While West Germany reminded me of a Disneyland attraction, East Germany was something else altogether. We didn’t swim there—we just took a brief tour, entering through a place called Checkpoint Charlie. At age fourteen, I didn’t know what that was, but I’d heard my brother use the term while playing the card game War. Checkpoint Charlie was, in fact, just an unassuming guardhouse that was the main demarcation point between Allied-occupied West Berlin and Soviet-held East Berlin. It acted as a way station for officials (or visitors like us) traveling from one side of the Wall to the other. Soldiers came onto the bus and thoroughly looked through our passports. I wasn’t scared, but I had the feeling that they didn’t like the idea of us being there.

Entering the country was like watching The Wizard of Oz in reverse. Everything went from vivid colors to bleak black and white and gray. In East Berlin, the sky was gray. The buildings were gray. The people were gray huddled masses, all holding umbrellas in the drizzling rain. They walked with their heads pointed down at the ground and shoulders slumped. It was depressing and joyless. Luckily, we didn’t stay long.
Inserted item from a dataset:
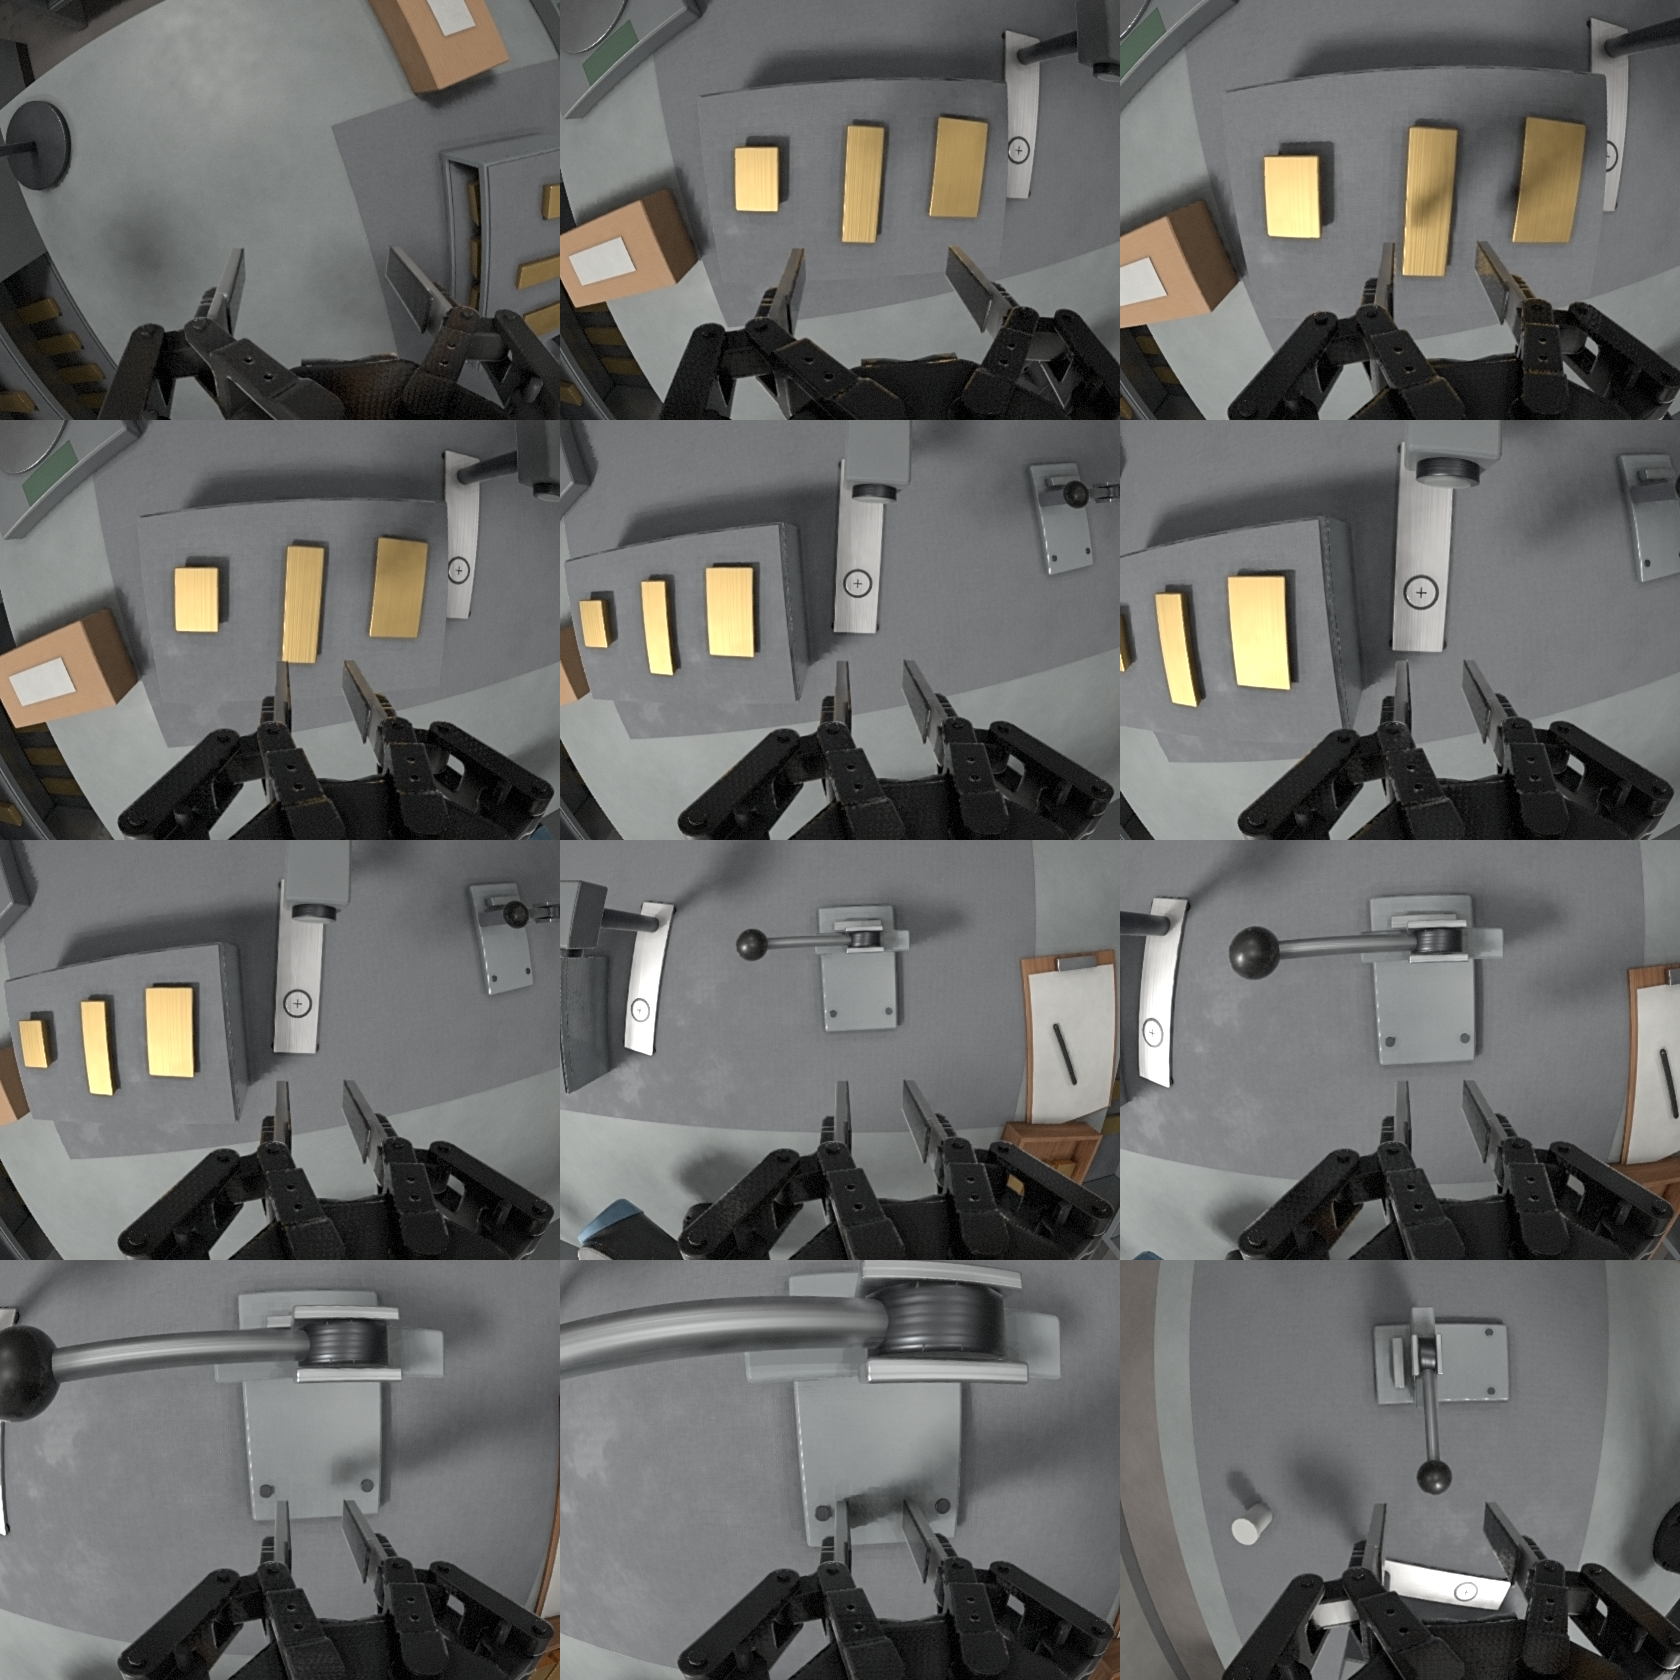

There was nothing to do and nothing to see. To be honest, I don’t even know why we went there, other than to say we visited.

Back in West Germany, we swam some practices at Baden-Baden, a spa town on the fringe of the Black Forest. The pools there, located in a forested park, seemed ancient and mysterious to me.

From there, it was on to West Berlin, Bremen, Frankfurt, and, finally, Munich. I think Munich may have been the most special place of all the cities we visited. We were given a special tour at the construction site of the next Olympic Games, which would be taking place in just one year. It was remarkable what was being built there. The grounds were simply beautiful, and the facilities looked stunning.

Standing in the nearly empty Olympic Village, I wandered away from my teammates and took all of it in. I thought to myself, I will be back here next year. No matter what, I have to make it back here next year.